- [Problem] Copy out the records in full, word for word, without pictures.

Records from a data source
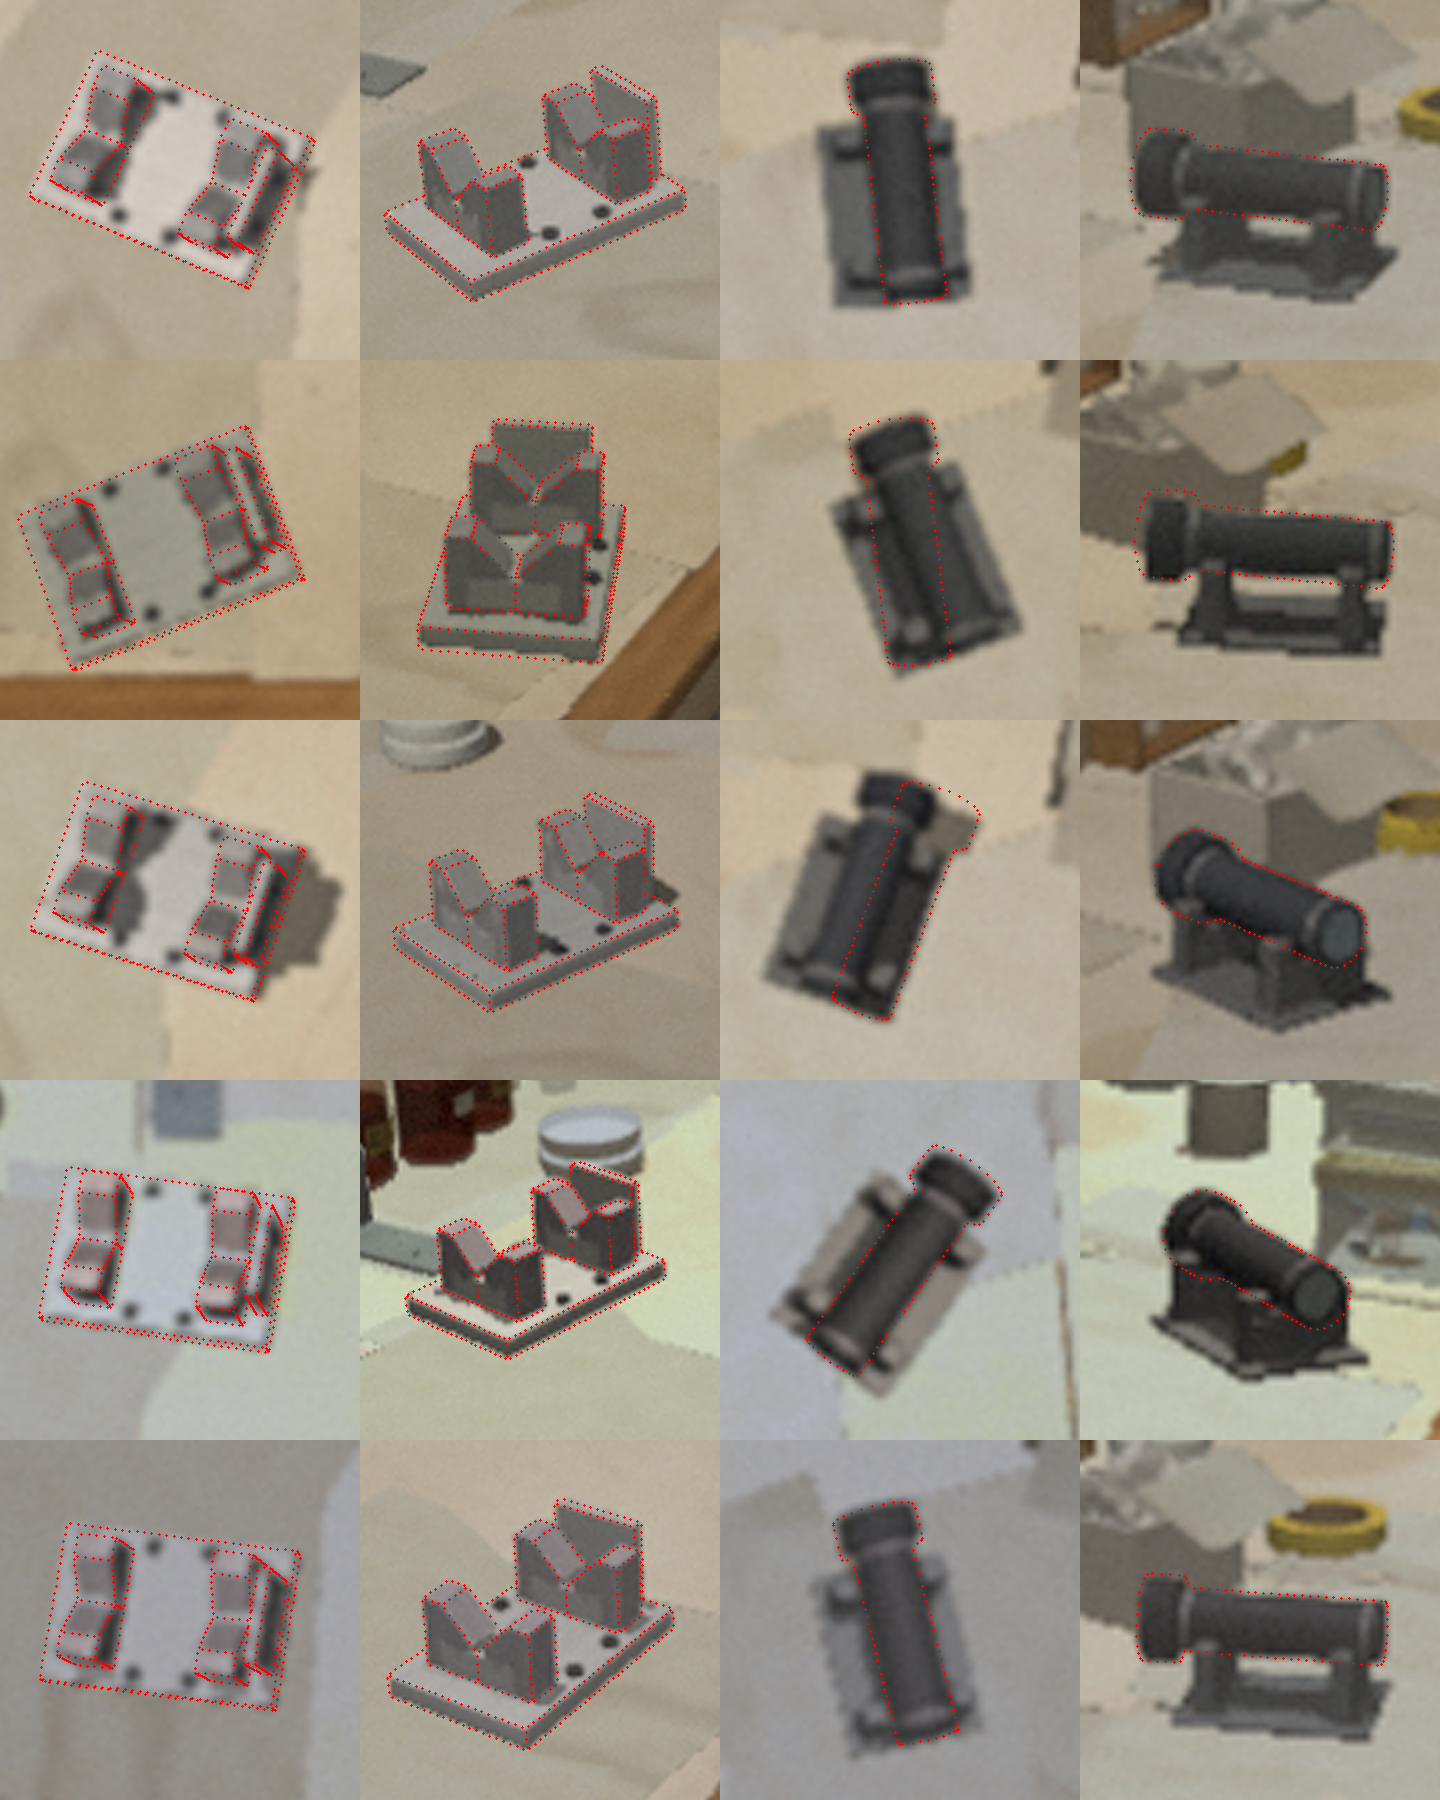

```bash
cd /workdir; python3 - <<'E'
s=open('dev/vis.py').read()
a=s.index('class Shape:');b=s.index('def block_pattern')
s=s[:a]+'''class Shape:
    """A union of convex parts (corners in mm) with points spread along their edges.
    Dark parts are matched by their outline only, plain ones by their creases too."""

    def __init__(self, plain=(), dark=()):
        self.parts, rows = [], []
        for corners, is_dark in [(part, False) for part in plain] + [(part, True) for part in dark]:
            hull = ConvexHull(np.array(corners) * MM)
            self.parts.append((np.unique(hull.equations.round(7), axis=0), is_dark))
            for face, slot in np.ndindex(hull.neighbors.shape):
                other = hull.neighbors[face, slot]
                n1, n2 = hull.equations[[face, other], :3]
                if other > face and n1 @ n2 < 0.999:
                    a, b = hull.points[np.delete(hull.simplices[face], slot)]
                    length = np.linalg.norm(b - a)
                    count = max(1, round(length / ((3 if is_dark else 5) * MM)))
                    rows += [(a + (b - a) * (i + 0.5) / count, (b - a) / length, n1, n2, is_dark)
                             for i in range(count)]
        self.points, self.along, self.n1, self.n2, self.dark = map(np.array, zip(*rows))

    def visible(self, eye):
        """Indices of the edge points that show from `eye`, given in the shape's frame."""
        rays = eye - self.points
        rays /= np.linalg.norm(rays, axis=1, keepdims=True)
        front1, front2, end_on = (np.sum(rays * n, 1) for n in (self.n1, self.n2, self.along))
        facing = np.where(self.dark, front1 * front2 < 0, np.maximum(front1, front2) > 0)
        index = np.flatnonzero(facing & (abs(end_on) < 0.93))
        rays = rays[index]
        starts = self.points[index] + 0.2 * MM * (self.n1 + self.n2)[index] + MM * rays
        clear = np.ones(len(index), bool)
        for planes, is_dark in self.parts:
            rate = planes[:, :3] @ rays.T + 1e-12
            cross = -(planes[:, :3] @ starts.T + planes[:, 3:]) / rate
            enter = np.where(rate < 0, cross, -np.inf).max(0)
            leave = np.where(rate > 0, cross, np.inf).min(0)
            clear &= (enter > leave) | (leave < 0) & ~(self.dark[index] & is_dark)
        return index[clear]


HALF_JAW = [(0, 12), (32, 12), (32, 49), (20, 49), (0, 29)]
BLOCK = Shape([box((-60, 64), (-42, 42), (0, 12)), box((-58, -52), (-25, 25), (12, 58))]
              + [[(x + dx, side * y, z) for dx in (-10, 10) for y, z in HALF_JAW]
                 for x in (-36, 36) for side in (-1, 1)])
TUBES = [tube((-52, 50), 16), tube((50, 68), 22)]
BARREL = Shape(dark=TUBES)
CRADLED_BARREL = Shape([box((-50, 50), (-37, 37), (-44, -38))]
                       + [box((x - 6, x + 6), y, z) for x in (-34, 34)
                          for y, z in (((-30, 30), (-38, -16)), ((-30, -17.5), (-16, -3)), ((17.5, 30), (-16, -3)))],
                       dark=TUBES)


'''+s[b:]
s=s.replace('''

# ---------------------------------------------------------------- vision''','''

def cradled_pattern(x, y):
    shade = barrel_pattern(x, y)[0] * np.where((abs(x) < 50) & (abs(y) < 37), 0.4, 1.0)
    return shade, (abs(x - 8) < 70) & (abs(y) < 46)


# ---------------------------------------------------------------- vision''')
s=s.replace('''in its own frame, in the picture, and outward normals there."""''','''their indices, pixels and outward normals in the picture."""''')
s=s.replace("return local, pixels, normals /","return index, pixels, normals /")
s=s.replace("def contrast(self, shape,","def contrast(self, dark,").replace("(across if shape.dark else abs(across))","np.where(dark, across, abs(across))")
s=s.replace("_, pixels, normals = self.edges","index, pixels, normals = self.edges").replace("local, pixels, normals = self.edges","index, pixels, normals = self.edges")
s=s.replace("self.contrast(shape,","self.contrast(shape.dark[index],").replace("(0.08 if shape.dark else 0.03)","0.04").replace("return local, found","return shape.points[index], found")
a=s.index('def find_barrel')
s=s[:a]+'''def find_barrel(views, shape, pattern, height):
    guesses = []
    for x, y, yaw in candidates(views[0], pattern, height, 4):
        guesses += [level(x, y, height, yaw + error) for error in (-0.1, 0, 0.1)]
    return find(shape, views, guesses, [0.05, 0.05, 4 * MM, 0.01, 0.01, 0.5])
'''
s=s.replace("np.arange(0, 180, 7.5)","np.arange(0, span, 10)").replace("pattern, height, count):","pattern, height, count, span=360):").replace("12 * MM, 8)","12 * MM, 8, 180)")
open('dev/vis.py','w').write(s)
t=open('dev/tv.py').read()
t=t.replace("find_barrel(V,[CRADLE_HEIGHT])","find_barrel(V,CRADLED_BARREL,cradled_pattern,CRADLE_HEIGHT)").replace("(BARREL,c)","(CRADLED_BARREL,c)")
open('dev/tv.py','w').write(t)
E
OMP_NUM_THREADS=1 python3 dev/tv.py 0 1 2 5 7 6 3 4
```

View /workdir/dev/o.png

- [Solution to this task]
```bash
cd /workdir; python3 - <<'E'
s=open('dev/vis.py').read()
a=s.index('class Shape:');b=s.index('def block_pattern')
s=s[:a]+'''class Shape:
    """A union of convex parts (corners in mm) with points spread along their edges.
    Dark parts are matched by their outline only, plain ones by their creases too."""

    def __init__(self, plain=(), dark=()):
        self.parts, rows = [], []
        for corners, is_dark in [(part, False) for part in plain] + [(part, True) for part in dark]:
            hull = ConvexHull(np.array(corners) * MM)
            self.parts.append((np.unique(hull.equations.round(7), axis=0), is_dark))
            for face, slot in np.ndindex(hull.neighbors.shape):
                other = hull.neighbors[face, slot]
                n1, n2 = hull.equations[[face, other], :3]
                if other > face and n1 @ n2 < 0.999:
                    a, b = hull.points[np.delete(hull.simplices[face], slot)]
                    length = np.linalg.norm(b - a)
                    count = max(1, round(length / ((3 if is_dark else 5) * MM)))
                    rows += [(a + (b - a) * (i + 0.5) / count, (b - a) / length, n1, n2, is_dark)
                             for i in range(count)]
        self.points, self.along, self.n1, self.n2, self.dark = map(np.array, zip(*rows))

    def visible(self, eye):
        """Indices of the edge points that show from `eye`, given in the shape's frame."""
        rays = eye - self.points
        rays /= np.linalg.norm(rays, axis=1, keepdims=True)
        front1, front2, end_on = (np.sum(rays * n, 1) for n in (self.n1, self.n2, self.along))
        facing = np.where(self.dark, front1 * front2 < 0, np.maximum(front1, front2) > 0)
        index = np.flatnonzero(facing & (abs(end_on) < 0.93))
        rays = rays[index]
        starts = self.points[index] + 0.2 * MM * (self.n1 + self.n2)[index] + MM * rays
        clear = np.ones(len(index), bool)
        for planes, is_dark in self.parts:
            rate = planes[:, :3] @ rays.T + 1e-12
            cross = -(planes[:, :3] @ starts.T + planes[:, 3:]) / rate
            enter = np.where(rate < 0, cross, -np.inf).max(0)
            leave = np.where(rate > 0, cross, np.inf).min(0)
            clear &= (enter > leave) | (leave < 0) & ~(self.dark[index] & is_dark)
        return index[clear]


HALF_JAW = [(0, 12), (32, 12), (32, 49), (20, 49), (0, 29)]
BLOCK = Shape([box((-60, 64), (-42, 42), (0, 12)), box((-58, -52), (-25, 25), (12, 58))]
              + [[(x + dx, side * y, z) for dx in (-10, 10) for y, z in HALF_JAW]
                 for x in (-36, 36) for side in (-1, 1)])
TUBES = [tube((-52, 50), 16), tube((50, 68), 22)]
BARREL = Shape(dark=TUBES)
CRADLED_BARREL = Shape([box((-50, 50), (-37, 37), (-44, -38))]
                       + [box((x - 6, x + 6), y, z) for x in (-34, 34)
                          for y, z in (((-30, 30), (-38, -16)), ((-30, -17.5), (-16, -3)), ((17.5, 30), (-16, -3)))],
                       dark=TUBES)


'''+s[b:]
s=s.replace('''

# ---------------------------------------------------------------- vision''','''

def cradled_pattern(x, y):
    shade = barrel_pattern(x, y)[0] * np.where((abs(x) < 50) & (abs(y) < 37), 0.4, 1.0)
    return shade, (abs(x - 8) < 70) & (abs(y) < 46)


# ---------------------------------------------------------------- vision''')
s=s.replace('''in its own frame, in the picture, and outward normals there."""''','''their indices, pixels and outward normals in the picture."""''')
s=s.replace("return local, pixels, normals /","return index, pixels, normals /")
s=s.replace("def contrast(self, shape,","def contrast(self, dark,").replace("(across if shape.dark else abs(across))","np.where(dark, across, abs(across))")
s=s.replace("_, pixels, normals = self.edges","index, pixels, normals = self.edges").replace("local, pixels, normals = self.edges","index, pixels, normals = self.edges")
s=s.replace("self.contrast(shape,","self.contrast(shape.dark[index],").replace("(0.08 if shape.dark else 0.03)","0.04").replace("return local, found","return shape.points[index], found")
a=s.index('def find_barrel')
s=s[:a]+'''def find_barrel(views, shape, pattern, height):
    guesses = []
    for x, y, yaw in candidates(views[0], pattern, height, 4):
        guesses += [level(x, y, height, yaw + error) for error in (-0.1, 0, 0.1)]
    return find(shape, views, guesses, [0.05, 0.05, 4 * MM, 0.01, 0.01, 0.5])
'''
s=s.replace("np.arange(0, 180, 7.5)","np.arange(0, span, 10)").replace("pattern, height, count):","pattern, height, count, span=360):").replace("12 * MM, 8)","12 * MM, 8, 180)")
open('dev/vis.py','w').write(s)
t=open('dev/tv.py').read()
t=t.replace("find_barrel(V,[CRADLE_HEIGHT])","find_barrel(V,CRADLED_BARREL,cradled_pattern,CRADLE_HEIGHT)").replace("(BARREL,c)","(CRADLED_BARREL,c)")
open('dev/tv.py','w').write(t)
E
OMP_NUM_THREADS=1 python3 dev/tv.py 0 1 2 5 7 6 3 4
```

View /workdir/dev/o.png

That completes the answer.